Autour du Cap N'Dua
Samedi 13 juillet, direction le Cap N'Dua, tout au sud de la Grande Terre, haut lieu d'observation des baleines à bosse depuis la terre ferme, de juillet à octobre. Mais aujourd'hui on n'y va pas pour cela, on verra juste les observateurs des baleines depuis le phare, qui renseignent les bateaux sur la localisation des baleines en mer...
Le phare est situé au bout du Cap sur un promontoire (normal pour un phare...) de terre rouge, devant le canal de Havannah, qui longe l'extrémité sud de la Grande Terre. On aperçoit l'île Ouen au sud ouest et la baie de Prony au nord ouest.
La réserve naturelle du Cap N'Dua a été créée en 1972 par le territoire, mais son accès n'a été véritablement aménagé que récemment, avec la mise en valeur de la zone du phare.
Sur la route du phare, on trouve une orchidée Mégastylis gigas, ce qui en soi n'a rien d'exceptionnel dans le maquis minier, sauf que la trouver déjà en fleurs en juillet reste un peu étonnant.
On trouve aussi des Appendicula reflexa, rien d'exceptionnel non plus, mais jusqu'à présent on les avait rouvés en fleurs et terrestres. Là, on les voit en fruits et épiphytes pour changer.
Hormis les orchidées, le coin est aussi farci de Nepenthes :
Sans oublier les couronnes d'or ou tulipier de forêt (Deplanchea speciosa), qui sont sûrement l'une des fleurs endémqiues les plus spectaculaires de Nouvelle-Calédonie. Comme son nom l'indique, c'est une inflorescence circulaire d'où jaillissent des fleurs tubulaires jaunes.
Mais le but de la balade était de descendre sur la piste menant vers l"anse Majic, pour chercher des Acianthus elegans qu'on nous avait signalés. Et effectivement on peut en voir rapidement le long du chemin.
Pas très visible comme ça, alors gros plan sur les pieds de cette petite orchidée terrestre endémique, avec son inflorescence terminale de fleurs vertes de petite taille.
Arrivée à la baie Majic sans rencontrer d'autres orchidées. La couleur rouge de la terre est toujours aussi remarquable.
En repartant du Cap N'Dua, il reste encore un peu de temps pour faire un saut à Port Boisé. On va vérifier que les Bulbophyllum gracillimum ne sont pas encore en fleurs...
A la recherche des Ephemerantha comata, on finit par en dénicher quelques unes, mais comme leur nom l'indique, les fleurs de cette orchidée sont très éphémères et on arrive juste après la floraison...

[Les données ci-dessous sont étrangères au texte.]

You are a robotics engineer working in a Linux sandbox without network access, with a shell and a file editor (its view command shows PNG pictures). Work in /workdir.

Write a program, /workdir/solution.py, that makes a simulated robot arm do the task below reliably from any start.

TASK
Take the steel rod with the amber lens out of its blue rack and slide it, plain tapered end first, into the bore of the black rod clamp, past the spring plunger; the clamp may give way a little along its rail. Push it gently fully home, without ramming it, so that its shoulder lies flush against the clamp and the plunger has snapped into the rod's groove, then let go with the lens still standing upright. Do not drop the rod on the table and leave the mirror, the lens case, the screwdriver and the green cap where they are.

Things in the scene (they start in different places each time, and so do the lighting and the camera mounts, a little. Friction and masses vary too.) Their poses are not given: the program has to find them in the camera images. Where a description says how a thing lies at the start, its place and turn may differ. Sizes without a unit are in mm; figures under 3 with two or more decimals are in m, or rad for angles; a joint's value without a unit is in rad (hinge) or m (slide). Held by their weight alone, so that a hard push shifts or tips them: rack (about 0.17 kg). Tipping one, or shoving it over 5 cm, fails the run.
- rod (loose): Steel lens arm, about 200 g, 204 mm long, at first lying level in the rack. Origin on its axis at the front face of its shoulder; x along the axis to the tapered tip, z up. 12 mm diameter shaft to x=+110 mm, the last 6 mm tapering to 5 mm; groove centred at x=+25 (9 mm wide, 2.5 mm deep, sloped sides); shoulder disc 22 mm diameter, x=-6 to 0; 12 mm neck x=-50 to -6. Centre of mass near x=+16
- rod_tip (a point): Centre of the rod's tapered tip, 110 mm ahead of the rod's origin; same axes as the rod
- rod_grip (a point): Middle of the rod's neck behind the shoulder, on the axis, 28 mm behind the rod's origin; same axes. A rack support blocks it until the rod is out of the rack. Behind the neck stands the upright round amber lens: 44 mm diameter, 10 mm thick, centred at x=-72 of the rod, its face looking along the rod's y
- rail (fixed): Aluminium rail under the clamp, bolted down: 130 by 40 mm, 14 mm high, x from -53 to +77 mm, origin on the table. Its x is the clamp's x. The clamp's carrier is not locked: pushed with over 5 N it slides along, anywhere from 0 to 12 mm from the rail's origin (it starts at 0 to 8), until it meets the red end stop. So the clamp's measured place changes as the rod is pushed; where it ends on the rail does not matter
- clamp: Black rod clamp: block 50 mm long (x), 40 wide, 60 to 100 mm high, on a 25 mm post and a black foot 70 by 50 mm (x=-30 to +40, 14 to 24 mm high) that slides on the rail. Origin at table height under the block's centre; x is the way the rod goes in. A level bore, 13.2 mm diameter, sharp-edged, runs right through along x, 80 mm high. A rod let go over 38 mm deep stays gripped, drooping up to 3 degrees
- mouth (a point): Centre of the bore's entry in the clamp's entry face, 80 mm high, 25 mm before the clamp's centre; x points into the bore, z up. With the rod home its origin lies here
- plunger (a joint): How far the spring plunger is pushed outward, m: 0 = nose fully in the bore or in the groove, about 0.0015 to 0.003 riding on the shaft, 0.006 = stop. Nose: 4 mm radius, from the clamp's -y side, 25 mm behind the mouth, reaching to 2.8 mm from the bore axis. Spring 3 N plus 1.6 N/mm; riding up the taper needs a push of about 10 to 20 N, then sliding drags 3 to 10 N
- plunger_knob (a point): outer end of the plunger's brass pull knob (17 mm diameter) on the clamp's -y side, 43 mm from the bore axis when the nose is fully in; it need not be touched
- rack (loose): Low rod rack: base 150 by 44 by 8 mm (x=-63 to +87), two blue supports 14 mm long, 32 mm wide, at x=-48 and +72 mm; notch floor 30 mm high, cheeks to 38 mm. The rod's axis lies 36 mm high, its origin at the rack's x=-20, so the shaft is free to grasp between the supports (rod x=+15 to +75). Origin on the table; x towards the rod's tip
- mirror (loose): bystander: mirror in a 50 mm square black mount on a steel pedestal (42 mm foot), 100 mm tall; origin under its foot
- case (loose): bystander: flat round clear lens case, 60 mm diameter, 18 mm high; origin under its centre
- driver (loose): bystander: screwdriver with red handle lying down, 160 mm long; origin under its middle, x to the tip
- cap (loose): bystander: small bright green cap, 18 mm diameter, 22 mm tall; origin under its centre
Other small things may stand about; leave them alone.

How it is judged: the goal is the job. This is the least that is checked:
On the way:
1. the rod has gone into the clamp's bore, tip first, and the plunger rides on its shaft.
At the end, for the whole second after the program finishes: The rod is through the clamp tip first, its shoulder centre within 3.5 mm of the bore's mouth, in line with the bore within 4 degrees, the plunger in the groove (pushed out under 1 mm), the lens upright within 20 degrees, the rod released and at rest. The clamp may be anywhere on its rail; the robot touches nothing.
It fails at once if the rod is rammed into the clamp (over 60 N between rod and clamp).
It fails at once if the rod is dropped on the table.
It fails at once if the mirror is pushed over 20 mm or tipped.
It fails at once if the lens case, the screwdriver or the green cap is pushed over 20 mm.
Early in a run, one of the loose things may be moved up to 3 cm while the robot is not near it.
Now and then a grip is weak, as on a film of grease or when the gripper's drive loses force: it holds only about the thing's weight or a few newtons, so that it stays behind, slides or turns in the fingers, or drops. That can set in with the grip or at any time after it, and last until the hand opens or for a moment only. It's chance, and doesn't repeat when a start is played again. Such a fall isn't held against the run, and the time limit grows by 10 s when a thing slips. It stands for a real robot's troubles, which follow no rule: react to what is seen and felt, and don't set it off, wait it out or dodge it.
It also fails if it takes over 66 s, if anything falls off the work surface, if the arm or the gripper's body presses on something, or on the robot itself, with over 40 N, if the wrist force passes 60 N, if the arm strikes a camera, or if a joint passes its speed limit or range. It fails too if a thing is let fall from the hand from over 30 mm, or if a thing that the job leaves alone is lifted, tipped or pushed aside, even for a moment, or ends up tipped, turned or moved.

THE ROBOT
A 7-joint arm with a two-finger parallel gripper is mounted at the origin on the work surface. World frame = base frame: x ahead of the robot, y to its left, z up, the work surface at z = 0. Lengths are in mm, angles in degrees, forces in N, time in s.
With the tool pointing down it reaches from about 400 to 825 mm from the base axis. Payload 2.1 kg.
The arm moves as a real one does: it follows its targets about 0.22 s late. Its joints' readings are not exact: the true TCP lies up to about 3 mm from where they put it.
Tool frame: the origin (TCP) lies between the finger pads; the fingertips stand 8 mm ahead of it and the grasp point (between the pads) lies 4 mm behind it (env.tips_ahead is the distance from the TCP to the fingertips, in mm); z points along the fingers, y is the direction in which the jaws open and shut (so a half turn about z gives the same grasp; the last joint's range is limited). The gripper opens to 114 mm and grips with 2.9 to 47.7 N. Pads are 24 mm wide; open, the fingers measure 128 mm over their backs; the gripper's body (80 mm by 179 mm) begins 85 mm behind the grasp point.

On devine, avec ce qui reste de la floraison, des fleurs très spectaculaires, avec leur labelle jaune fimbrié, c'est à dire très finement frangé.
Plus classique, le bord de la route est parsemé de Caladenia catenata, une petite orchidée terrestre très grêle, avec des fleurs blanches solitaires relativement petites.
En partant de Port-Boisé, il fait presque nuit, c'est le bon moment pour un dernier coup d'oeil sur la nature sauvage de ce coin extraordinaire !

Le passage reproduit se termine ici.